Black Pumas’ Burton was himself born two years after “Fast Car” arrived and was first introduced to Chapman’s music by way of her later, blues-based hit “Give Me One Reason.” Looking for songs to sing and realizing that his vocal tone was similar to Chapman’s, Burton dug into her back catalog and discovered “Fast Car,” which he decided to add to his fledgling repertoire. “I was learning the song and living that life as I was learning it,” he recalls. “I connected to the plight of the person in the song, in that I wanted to go somewhere and be someone and wanted to create something out of thin air. Singing that song was like discovering part of myself I didn’t know or was unfamiliar with.”
Burton had hoped to sing “Fast Car” during an audition for American Idol but was eliminated before he could. In the meantime, he began performing it during his busking days on the Santa Monica pier, where he sensed its impact. “If you go anywhere where people are busking, chances are you’re going to hear that song, he says. “People see themselves as the person on the street corner busking for dollar bills and opportunities, so that it hit home for a lot of people passing by.”

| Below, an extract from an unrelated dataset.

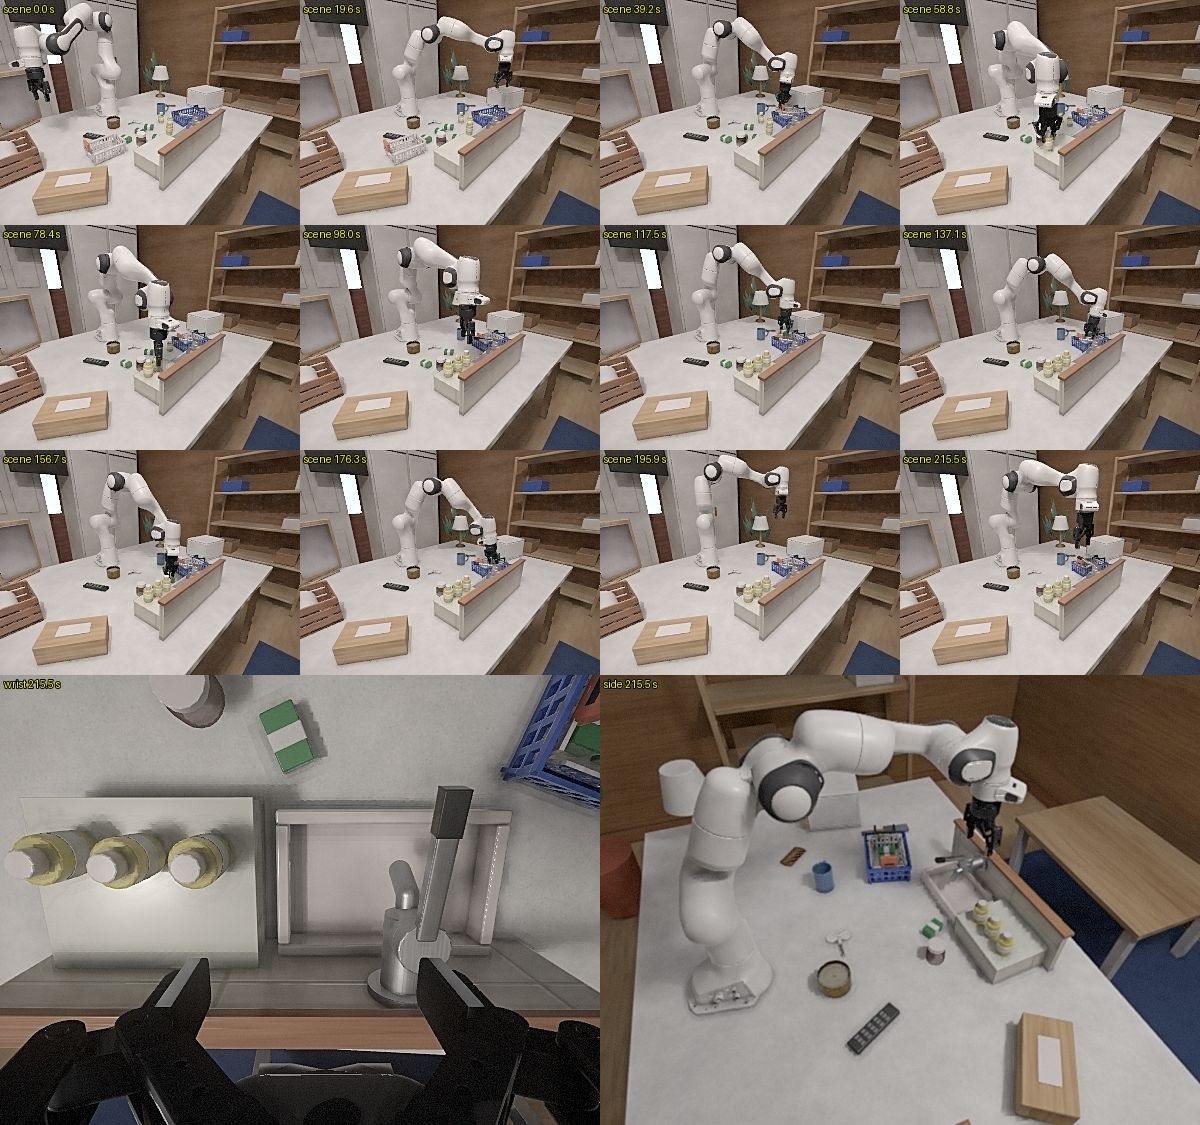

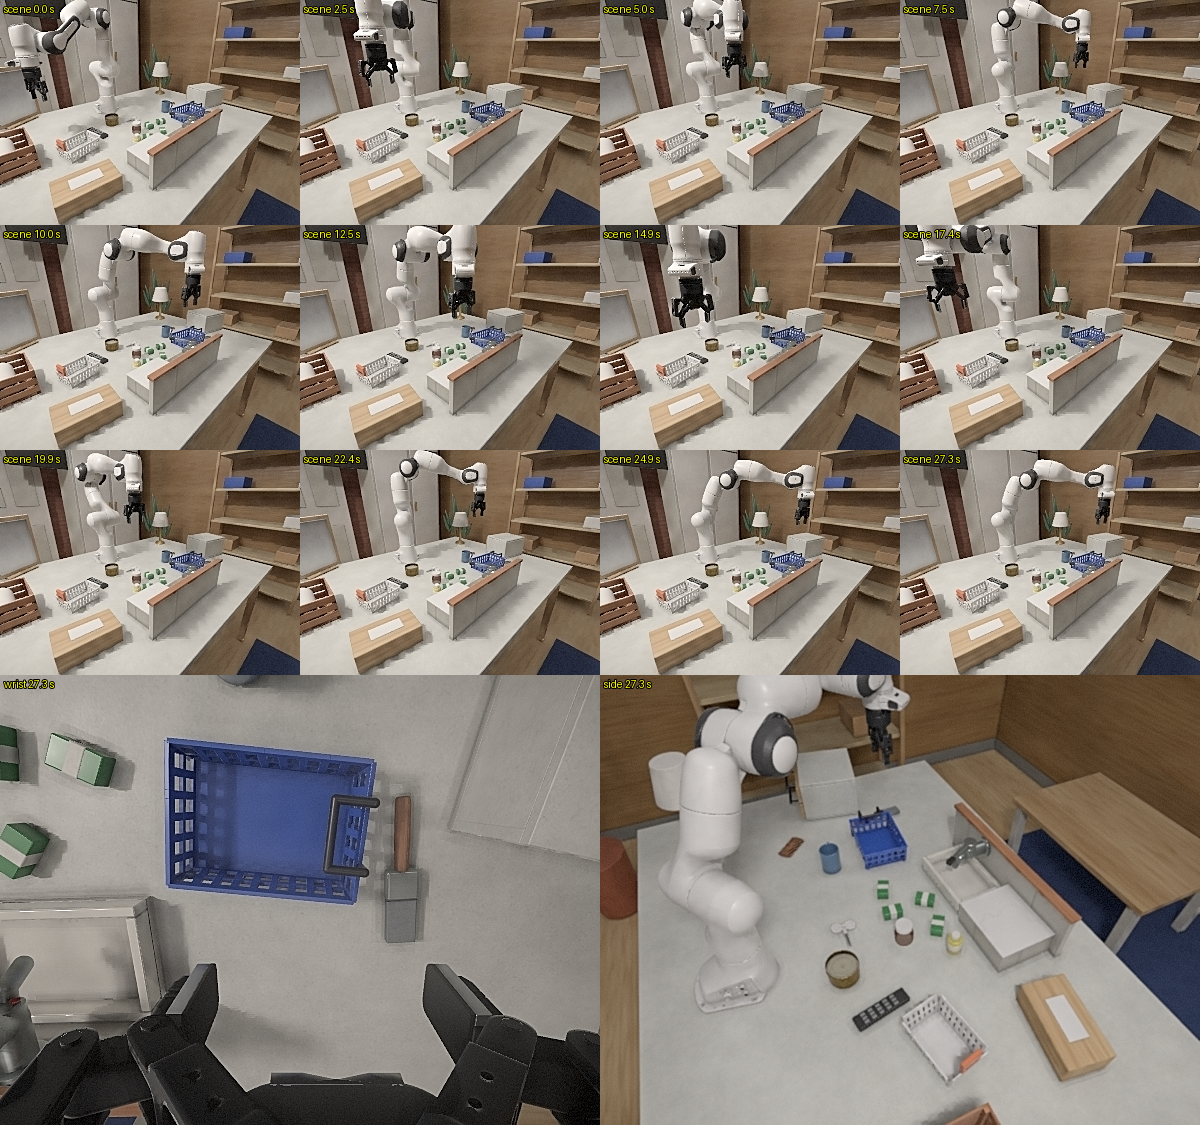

Blue, born the year after “Fast Car,” grew up hearing Chapman’s single on the radio and in his mother’s record collection, and the song had stayed with him. After vacationing in Ibiza around 2015, he had the idea to remake the song, and to his surprise, “Fast Car” proved a natural fit for a tropical-house remake. Coincidentally, Swedish EDM producer Tobtok had the same idea at the same time, and both versions were released almost simultaneously.
Blue’s version became a crossover dance hit and, according to Alpha Data — the data-analytics provider that powers the Rolling Stone Charts — has streamed 177 million times, just behind Chapman’s original (which has streamed 204 million times). “A lot of my fan base is younger people, and they’d never heard the original and thought it was essentially my song,” Blue says. “Everyone hears it different, but it’s a song that will always help people get through hard and difficult times.”
With the times rarely as difficult as they are now, “Fast Car” seems ready for yet another comeback. About two years ago, Combs posted a snippet of himself playing the song backstage at the Ryman. His fans began demanding a full rendition, which he finally filmed and posted this March, just after the virus lockdown was put in place. It’s since been viewed nearly 3 million times on YouTube and 1.2 million times on his Instagram account. “I definitely was surprised,” he says. “I didn’t realize to what extent my fan base would be so aware of it, and love it so much. It’s so interesting that a song from 32 years ago can be so relevant and impactful in a moment in time.” (Chapman, who currently lives in Northern California, declined to comment for this story.)
Whenever he resumes a tour that was postponed until after the lockdown, Combs says he’s considering adding the song to his set, and Black Pumas had made it a regular part of their own show before their own touring was shut down. Now, performing the song feels even more fitting, even if it doesn’t fit the rigid definition of a protest tune. “To me, in a subtle way, it is a protest song,” says Burton. “It’s a song that says it’s not OK to be complacent. It’s a song that says it’s not OK to be OK with things that hold us back from living our best lives. It’s still relevant.”